De acuerdo con La Guía del Paciente para el Síndrome de Fatiga Crónica & Fibromialgia, algunos de los desencadenantes más destacables vendrían a ser los siguientes:

  • Estrés.
  • Viajes.
  • Cirugías.
  • Sueño no reparador.
  • Cambios de estación.
  • Lesiones (incluyendo los tatuajes).
  • Otras enfermedades agudas o crónicas concomitantes.
  • Relaciones estresantes.
  • Cambios en el ciclo menstrual (en el caso de la mujer).
  • Cambios meteorológicos bruscos (de presión o de temperatura).
  • Sobrecarga sensorial, debida a luz, ruido, multitudes, olores o productos químicos.
  • Cambios en el tratamiento (aún cuando hayan sido programados con suficiente antelación).
  • Sobreactividad (intentar hacer más ejercicio sin haber programado un aumento gradual de la actividad, por ejemplo).
  • Eventos especiales (días festivos, vacaciones, visitas, la llegada al hogar de una nueva mascota).

“Todas estas situaciones requieren una rápida adaptación al medio, algo que no pueden realizar con rapidez muchos pacientes con fibromialgia, sufriendo sus consecuencias hasta que consiguen adaptarse a esa nueva situación al cabo de los días” explica el Dr. Rivera.

Estrategias de autocuidado para los brotes de fibromialgia

Para sobrellevar el brote puede ser necesario reducir o incluso detener la actividad diaria. Esto quiere decir que lo más recomendable es una pausa, intentar tomar distancia de los desencadenantes que se hayan podido identificar, guardar reposo y seguir las instrucciones del médico tratante.

No es recomendable, por otro lado, suspender sin la autorización del profesional el tratamiento de base. Se deben sostener las dosis y los fármacos hasta efectuar una consulta.

Para ayudar a la persona, tanto a prevenir como a prepararse para los brotes, se recomienda llevar un diario. En este se apuntan los síntomas (tanto los habituales como los que se experimenta durante los brotes, cuáles son familiares, cuáles se experimentan por primera vez) y todas las anotaciones en torno a ello que se consideren necesarias o relevantes, incluyendo los posibles desencadenantes.

Los apuntes ayudarán a detectar relaciones y a elaborar estrategias de autocuidado, prevención y tratamiento en lo sucesivo. Es una práctica que aporta datos de valor al médico tratante.
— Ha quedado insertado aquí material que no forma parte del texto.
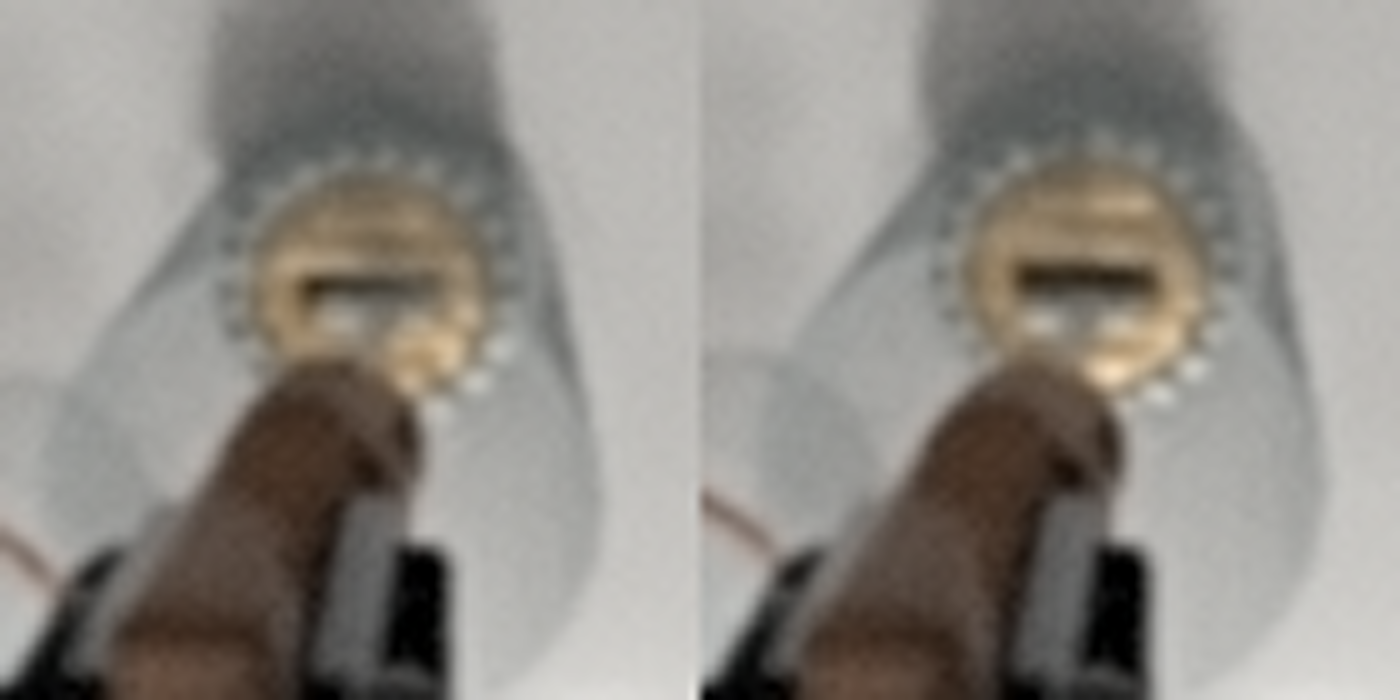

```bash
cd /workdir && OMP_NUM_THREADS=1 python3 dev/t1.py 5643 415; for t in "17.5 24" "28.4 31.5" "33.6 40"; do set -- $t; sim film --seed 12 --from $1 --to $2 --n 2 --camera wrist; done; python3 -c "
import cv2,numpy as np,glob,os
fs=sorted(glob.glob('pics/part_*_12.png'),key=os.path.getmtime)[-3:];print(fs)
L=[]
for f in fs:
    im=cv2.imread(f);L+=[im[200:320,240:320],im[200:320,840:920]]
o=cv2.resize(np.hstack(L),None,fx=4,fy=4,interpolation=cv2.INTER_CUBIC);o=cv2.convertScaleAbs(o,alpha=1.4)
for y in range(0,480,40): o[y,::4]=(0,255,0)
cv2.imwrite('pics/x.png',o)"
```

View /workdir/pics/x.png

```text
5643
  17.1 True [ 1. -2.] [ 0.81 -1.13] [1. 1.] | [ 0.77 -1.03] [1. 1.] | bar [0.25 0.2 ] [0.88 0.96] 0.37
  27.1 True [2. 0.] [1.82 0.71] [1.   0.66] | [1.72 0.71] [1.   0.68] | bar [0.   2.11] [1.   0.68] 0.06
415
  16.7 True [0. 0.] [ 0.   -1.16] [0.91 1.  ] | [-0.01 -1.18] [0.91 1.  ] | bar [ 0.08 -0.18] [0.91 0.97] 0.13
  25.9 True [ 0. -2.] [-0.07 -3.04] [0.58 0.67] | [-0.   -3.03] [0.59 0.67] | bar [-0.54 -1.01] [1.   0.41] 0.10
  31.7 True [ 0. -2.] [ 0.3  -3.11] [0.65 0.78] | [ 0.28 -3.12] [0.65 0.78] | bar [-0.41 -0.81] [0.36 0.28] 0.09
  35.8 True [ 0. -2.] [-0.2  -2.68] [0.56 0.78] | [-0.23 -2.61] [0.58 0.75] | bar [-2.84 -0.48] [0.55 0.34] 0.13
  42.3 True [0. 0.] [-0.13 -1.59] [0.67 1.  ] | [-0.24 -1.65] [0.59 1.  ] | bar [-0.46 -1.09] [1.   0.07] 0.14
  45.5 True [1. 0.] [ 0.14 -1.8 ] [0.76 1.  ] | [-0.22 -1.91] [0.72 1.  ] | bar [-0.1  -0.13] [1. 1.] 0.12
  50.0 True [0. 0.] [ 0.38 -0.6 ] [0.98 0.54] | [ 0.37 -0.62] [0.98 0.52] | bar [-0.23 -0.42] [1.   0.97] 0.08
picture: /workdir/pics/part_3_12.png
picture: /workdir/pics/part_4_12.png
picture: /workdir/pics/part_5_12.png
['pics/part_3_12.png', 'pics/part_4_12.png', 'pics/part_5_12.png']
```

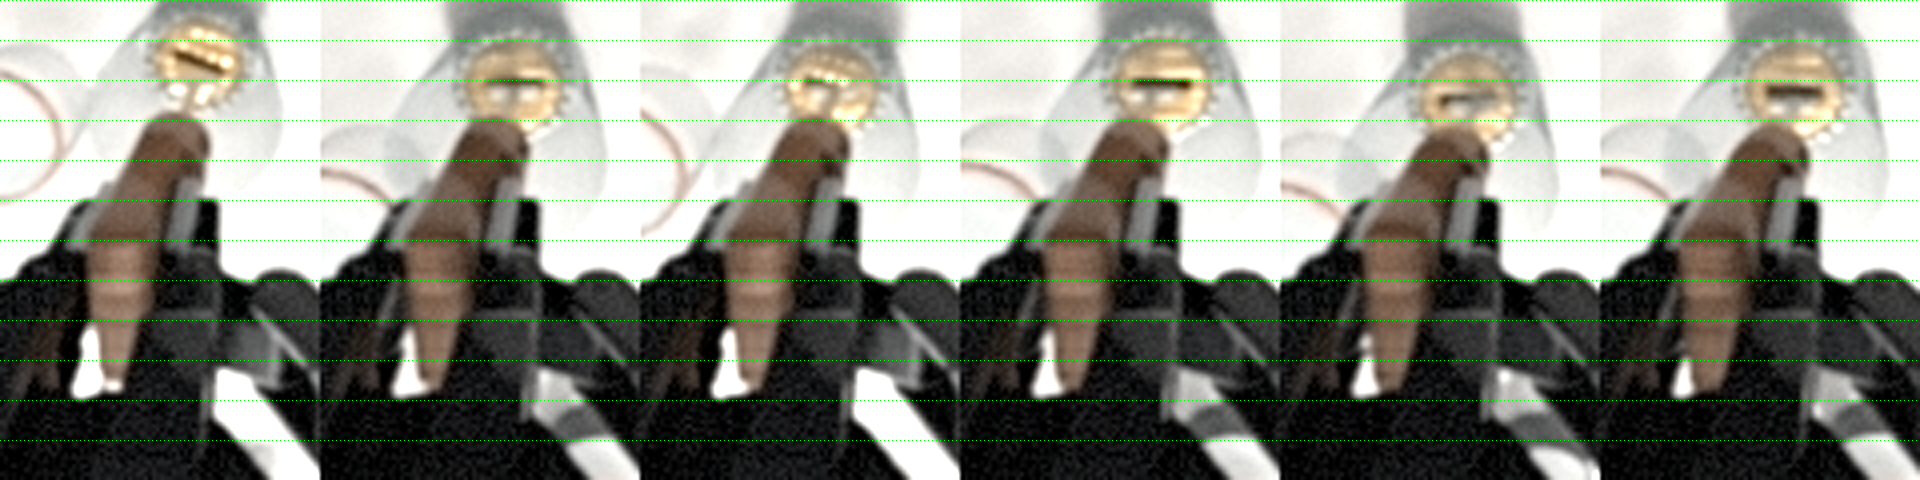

Diario de los brotes de fibromialgia.
Llevar un diario de síntomas y de sensaciones en la fibromialgia ayuda al médico tratante a identificar los desencadenantes.

Viviendo con los brotes

Cuando se producen los brotes de fibromialgia, la persona necesita dejar de realizar un alto número de actividades que pueden incluir las tareas del hogar. El hecho de no poder llevarlas a cabo y el desorden que esto genera supone un estrés añadido que no contribuye con la mejoría. Además, puede provocar roces con las personas con las que se conviva.

Para mantener la buena convivencia es necesario que todos en el hogar estén al tanto de la fibromialgia, lo que puede suponer y la importancia del reposo durante los brotes. También será fundamental establecer con antelación una estrategia de redistribución de las tareas.

Como se expone en La Guía del Paciente para el Síndrome de Fatiga Crónica & Fibromialgia, además de posponer, minimizar o suspender las actividades, puede ser útil recurrir a la respiración profunda y otras técnicas de relajación. Conversar, buscar y recibir apoyo de los allegados será muy importante para el consuelo y el alivio.

Si la intensidad de los síntomas es casi insoportable, sufres desmayos, vomitas sangre y notas dolor en el pecho, solicita ayuda médica de inmediato. Este tipo de cuadros tan intensos puede que no sean simplemente un brote del síndrome de fatiga crónica o de fibromialgia.